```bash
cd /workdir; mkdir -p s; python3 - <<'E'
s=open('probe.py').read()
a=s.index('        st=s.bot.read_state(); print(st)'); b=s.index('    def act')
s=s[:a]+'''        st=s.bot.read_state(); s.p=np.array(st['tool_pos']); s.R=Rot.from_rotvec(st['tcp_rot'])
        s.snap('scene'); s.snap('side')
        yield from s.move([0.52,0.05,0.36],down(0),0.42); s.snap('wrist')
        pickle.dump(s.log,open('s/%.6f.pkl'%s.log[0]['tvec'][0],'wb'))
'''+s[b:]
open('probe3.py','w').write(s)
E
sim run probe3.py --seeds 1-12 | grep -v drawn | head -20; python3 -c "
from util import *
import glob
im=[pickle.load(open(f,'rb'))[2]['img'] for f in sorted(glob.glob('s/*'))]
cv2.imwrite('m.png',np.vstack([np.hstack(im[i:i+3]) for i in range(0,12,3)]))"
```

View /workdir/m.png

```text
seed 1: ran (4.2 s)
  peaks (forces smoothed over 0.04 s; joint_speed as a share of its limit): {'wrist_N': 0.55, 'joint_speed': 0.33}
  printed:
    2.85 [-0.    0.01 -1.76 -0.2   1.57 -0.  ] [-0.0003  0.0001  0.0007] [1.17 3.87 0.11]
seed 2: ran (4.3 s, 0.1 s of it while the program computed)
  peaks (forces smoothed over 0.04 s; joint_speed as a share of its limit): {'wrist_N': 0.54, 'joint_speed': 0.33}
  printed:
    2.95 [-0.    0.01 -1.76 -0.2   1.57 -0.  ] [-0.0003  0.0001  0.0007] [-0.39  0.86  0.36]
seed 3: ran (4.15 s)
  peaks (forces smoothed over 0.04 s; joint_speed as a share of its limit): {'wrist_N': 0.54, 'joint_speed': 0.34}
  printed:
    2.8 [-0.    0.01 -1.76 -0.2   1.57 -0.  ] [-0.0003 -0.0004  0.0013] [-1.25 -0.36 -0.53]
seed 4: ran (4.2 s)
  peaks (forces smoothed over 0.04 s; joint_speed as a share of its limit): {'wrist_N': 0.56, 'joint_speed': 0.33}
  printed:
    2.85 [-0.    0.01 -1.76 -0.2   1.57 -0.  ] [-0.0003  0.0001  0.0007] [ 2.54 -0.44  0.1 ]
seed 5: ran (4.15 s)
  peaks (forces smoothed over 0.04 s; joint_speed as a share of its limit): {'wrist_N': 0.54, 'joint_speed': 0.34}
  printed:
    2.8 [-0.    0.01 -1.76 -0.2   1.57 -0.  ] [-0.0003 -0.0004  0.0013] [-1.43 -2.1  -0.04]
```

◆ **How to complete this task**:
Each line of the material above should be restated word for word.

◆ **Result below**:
```bash
cd /workdir; mkdir -p s; python3 - <<'E'
s=open('probe.py').read()
a=s.index('        st=s.bot.read_state(); print(st)'); b=s.index('    def act')
s=s[:a]+'''        st=s.bot.read_state(); s.p=np.array(st['tool_pos']); s.R=Rot.from_rotvec(st['tcp_rot'])
        s.snap('scene'); s.snap('side')
        yield from s.move([0.52,0.05,0.36],down(0),0.42); s.snap('wrist')
        pickle.dump(s.log,open('s/%.6f.pkl'%s.log[0]['tvec'][0],'wb'))
'''+s[b:]
open('probe3.py','w').write(s)
E
sim run probe3.py --seeds 1-12 | grep -v drawn | head -20; python3 -c "
from util import *
import glob
im=[pickle.load(open(f,'rb'))[2]['img'] for f in sorted(glob.glob('s/*'))]
cv2.imwrite('m.png',np.vstack([np.hstack(im[i:i+3]) for i in range(0,12,3)]))"
```

View /workdir/m.png

```text
seed 1: ran (4.2 s)
  peaks (forces smoothed over 0.04 s; joint_speed as a share of its limit): {'wrist_N': 0.55, 'joint_speed': 0.33}
  printed:
    2.85 [-0.    0.01 -1.76 -0.2   1.57 -0.  ] [-0.0003  0.0001  0.0007] [1.17 3.87 0.11]
seed 2: ran (4.3 s, 0.1 s of it while the program computed)
  peaks (forces smoothed over 0.04 s; joint_speed as a share of its limit): {'wrist_N': 0.54, 'joint_speed': 0.33}
  printed:
    2.95 [-0.    0.01 -1.76 -0.2   1.57 -0.  ] [-0.0003  0.0001  0.0007] [-0.39  0.86  0.36]
seed 3: ran (4.15 s)
  peaks (forces smoothed over 0.04 s; joint_speed as a share of its limit): {'wrist_N': 0.54, 'joint_speed': 0.34}
  printed:
    2.8 [-0.    0.01 -1.76 -0.2   1.57 -0.  ] [-0.0003 -0.0004  0.0013] [-1.25 -0.36 -0.53]
seed 4: ran (4.2 s)
  peaks (forces smoothed over 0.04 s; joint_speed as a share of its limit): {'wrist_N': 0.56, 'joint_speed': 0.33}
  printed:
    2.85 [-0.    0.01 -1.76 -0.2   1.57 -0.  ] [-0.0003  0.0001  0.0007] [ 2.54 -0.44  0.1 ]
seed 5: ran (4.15 s)
  peaks (forces smoothed over 0.04 s; joint_speed as a share of its limit): {'wrist_N': 0.54, 'joint_speed': 0.34}
  printed:
    2.8 [-0.    0.01 -1.76 -0.2   1.57 -0.  ] [-0.0003 -0.0004  0.0013] [-1.43 -2.1  -0.04]
```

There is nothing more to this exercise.